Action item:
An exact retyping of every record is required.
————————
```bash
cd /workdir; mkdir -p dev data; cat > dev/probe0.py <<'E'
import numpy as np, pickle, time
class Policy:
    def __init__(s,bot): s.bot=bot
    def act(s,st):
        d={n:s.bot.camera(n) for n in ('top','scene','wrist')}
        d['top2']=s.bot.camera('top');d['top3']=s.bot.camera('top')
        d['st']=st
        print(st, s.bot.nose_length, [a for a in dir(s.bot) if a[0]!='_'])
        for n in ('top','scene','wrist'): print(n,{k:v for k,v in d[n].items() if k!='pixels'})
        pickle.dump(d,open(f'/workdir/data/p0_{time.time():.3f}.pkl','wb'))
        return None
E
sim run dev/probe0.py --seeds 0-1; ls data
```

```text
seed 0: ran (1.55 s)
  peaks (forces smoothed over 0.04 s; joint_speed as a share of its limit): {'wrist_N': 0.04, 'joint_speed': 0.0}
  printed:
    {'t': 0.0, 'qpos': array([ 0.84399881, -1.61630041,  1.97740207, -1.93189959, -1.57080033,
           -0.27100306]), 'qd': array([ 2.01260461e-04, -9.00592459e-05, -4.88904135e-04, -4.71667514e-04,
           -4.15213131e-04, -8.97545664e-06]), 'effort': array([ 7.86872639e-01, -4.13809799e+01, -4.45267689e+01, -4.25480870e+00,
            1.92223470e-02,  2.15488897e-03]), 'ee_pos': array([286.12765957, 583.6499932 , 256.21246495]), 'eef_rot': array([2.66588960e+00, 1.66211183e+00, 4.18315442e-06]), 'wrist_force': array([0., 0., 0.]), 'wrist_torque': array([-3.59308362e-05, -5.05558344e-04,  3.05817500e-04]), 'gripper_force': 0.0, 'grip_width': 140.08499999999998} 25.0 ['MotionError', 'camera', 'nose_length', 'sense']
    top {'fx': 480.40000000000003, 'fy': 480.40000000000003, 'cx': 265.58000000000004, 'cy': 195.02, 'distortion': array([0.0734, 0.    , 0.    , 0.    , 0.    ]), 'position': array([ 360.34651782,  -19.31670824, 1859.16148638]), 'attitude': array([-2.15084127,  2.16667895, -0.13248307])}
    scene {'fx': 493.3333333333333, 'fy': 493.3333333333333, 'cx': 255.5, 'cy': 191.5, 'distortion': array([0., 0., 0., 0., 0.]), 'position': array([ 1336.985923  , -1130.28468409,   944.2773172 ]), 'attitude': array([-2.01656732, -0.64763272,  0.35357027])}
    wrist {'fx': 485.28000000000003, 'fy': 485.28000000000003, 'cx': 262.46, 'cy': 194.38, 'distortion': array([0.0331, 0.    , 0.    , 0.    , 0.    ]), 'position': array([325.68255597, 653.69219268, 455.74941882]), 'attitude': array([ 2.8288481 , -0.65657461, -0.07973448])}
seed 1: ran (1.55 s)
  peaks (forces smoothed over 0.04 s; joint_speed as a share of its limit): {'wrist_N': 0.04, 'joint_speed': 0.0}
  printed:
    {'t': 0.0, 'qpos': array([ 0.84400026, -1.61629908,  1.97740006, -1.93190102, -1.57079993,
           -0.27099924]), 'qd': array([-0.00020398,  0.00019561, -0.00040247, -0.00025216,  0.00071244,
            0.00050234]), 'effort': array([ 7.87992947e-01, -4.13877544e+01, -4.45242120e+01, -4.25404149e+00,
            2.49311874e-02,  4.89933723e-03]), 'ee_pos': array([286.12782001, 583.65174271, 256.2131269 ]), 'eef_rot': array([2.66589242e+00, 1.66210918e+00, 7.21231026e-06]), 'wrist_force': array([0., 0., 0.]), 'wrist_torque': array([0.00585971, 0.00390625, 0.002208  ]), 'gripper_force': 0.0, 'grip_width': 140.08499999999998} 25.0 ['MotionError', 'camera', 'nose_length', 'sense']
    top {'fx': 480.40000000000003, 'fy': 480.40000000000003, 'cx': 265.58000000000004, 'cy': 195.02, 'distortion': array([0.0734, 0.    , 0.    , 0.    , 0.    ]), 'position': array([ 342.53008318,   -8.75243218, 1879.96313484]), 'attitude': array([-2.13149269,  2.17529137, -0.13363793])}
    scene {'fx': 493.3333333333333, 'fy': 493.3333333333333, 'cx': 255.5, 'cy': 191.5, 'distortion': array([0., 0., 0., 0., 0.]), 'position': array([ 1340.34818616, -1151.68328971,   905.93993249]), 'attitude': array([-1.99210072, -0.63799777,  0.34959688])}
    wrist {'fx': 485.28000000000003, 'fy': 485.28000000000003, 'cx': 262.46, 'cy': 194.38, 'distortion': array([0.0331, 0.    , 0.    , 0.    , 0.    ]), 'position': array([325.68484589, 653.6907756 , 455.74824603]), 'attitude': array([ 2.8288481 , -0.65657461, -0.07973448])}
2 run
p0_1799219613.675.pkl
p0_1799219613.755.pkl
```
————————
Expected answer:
```bash
cd /workdir; mkdir -p dev data; cat > dev/probe0.py <<'E'
import numpy as np, pickle, time
class Policy:
    def __init__(s,bot): s.bot=bot
    def act(s,st):
        d={n:s.bot.camera(n) for n in ('top','scene','wrist')}
        d['top2']=s.bot.camera('top');d['top3']=s.bot.camera('top')
        d['st']=st
        print(st, s.bot.nose_length, [a for a in dir(s.bot) if a[0]!='_'])
        for n in ('top','scene','wrist'): print(n,{k:v for k,v in d[n].items() if k!='pixels'})
        pickle.dump(d,open(f'/workdir/data/p0_{time.time():.3f}.pkl','wb'))
        return None
E
sim run dev/probe0.py --seeds 0-1; ls data
```

```text
seed 0: ran (1.55 s)
  peaks (forces smoothed over 0.04 s; joint_speed as a share of its limit): {'wrist_N': 0.04, 'joint_speed': 0.0}
  printed:
    {'t': 0.0, 'qpos': array([ 0.84399881, -1.61630041,  1.97740207, -1.93189959, -1.57080033,
           -0.27100306]), 'qd': array([ 2.01260461e-04, -9.00592459e-05, -4.88904135e-04, -4.71667514e-04,
           -4.15213131e-04, -8.97545664e-06]), 'effort': array([ 7.86872639e-01, -4.13809799e+01, -4.45267689e+01, -4.25480870e+00,
            1.92223470e-02,  2.15488897e-03]), 'ee_pos': array([286.12765957, 583.6499932 , 256.21246495]), 'eef_rot': array([2.66588960e+00, 1.66211183e+00, 4.18315442e-06]), 'wrist_force': array([0., 0., 0.]), 'wrist_torque': array([-3.59308362e-05, -5.05558344e-04,  3.05817500e-04]), 'gripper_force': 0.0, 'grip_width': 140.08499999999998} 25.0 ['MotionError', 'camera', 'nose_length', 'sense']
    top {'fx': 480.40000000000003, 'fy': 480.40000000000003, 'cx': 265.58000000000004, 'cy': 195.02, 'distortion': array([0.0734, 0.    , 0.    , 0.    , 0.    ]), 'position': array([ 360.34651782,  -19.31670824, 1859.16148638]), 'attitude': array([-2.15084127,  2.16667895, -0.13248307])}
    scene {'fx': 493.3333333333333, 'fy': 493.3333333333333, 'cx': 255.5, 'cy': 191.5, 'distortion': array([0., 0., 0., 0., 0.]), 'position': array([ 1336.985923  , -1130.28468409,   944.2773172 ]), 'attitude': array([-2.01656732, -0.64763272,  0.35357027])}
    wrist {'fx': 485.28000000000003, 'fy': 485.28000000000003, 'cx': 262.46, 'cy': 194.38, 'distortion': array([0.0331, 0.    , 0.    , 0.    , 0.    ]), 'position': array([325.68255597, 653.69219268, 455.74941882]), 'attitude': array([ 2.8288481 , -0.65657461, -0.07973448])}
seed 1: ran (1.55 s)
  peaks (forces smoothed over 0.04 s; joint_speed as a share of its limit): {'wrist_N': 0.04, 'joint_speed': 0.0}
  printed:
    {'t': 0.0, 'qpos': array([ 0.84400026, -1.61629908,  1.97740006, -1.93190102, -1.57079993,
           -0.27099924]), 'qd': array([-0.00020398,  0.00019561, -0.00040247, -0.00025216,  0.00071244,
            0.00050234]), 'effort': array([ 7.87992947e-01, -4.13877544e+01, -4.45242120e+01, -4.25404149e+00,
            2.49311874e-02,  4.89933723e-03]), 'ee_pos': array([286.12782001, 583.65174271, 256.2131269 ]), 'eef_rot': array([2.66589242e+00, 1.66210918e+00, 7.21231026e-06]), 'wrist_force': array([0., 0., 0.]), 'wrist_torque': array([0.00585971, 0.00390625, 0.002208  ]), 'gripper_force': 0.0, 'grip_width': 140.08499999999998} 25.0 ['MotionError', 'camera', 'nose_length', 'sense']
    top {'fx': 480.40000000000003, 'fy': 480.40000000000003, 'cx': 265.58000000000004, 'cy': 195.02, 'distortion': array([0.0734, 0.    , 0.    , 0.    , 0.    ]), 'position': array([ 342.53008318,   -8.75243218, 1879.96313484]), 'attitude': array([-2.13149269,  2.17529137, -0.13363793])}
    scene {'fx': 493.3333333333333, 'fy': 493.3333333333333, 'cx': 255.5, 'cy': 191.5, 'distortion': array([0., 0., 0., 0., 0.]), 'position': array([ 1340.34818616, -1151.68328971,   905.93993249]), 'attitude': array([-1.99210072, -0.63799777,  0.34959688])}
    wrist {'fx': 485.28000000000003, 'fy': 485.28000000000003, 'cx': 262.46, 'cy': 194.38, 'distortion': array([0.0331, 0.    , 0.    , 0.    , 0.    ]), 'position': array([325.68484589, 653.6907756 , 455.74824603]), 'attitude': array([ 2.8288481 , -0.65657461, -0.07973448])}
2 run
p0_1799219613.675.pkl
p0_1799219613.755.pkl
```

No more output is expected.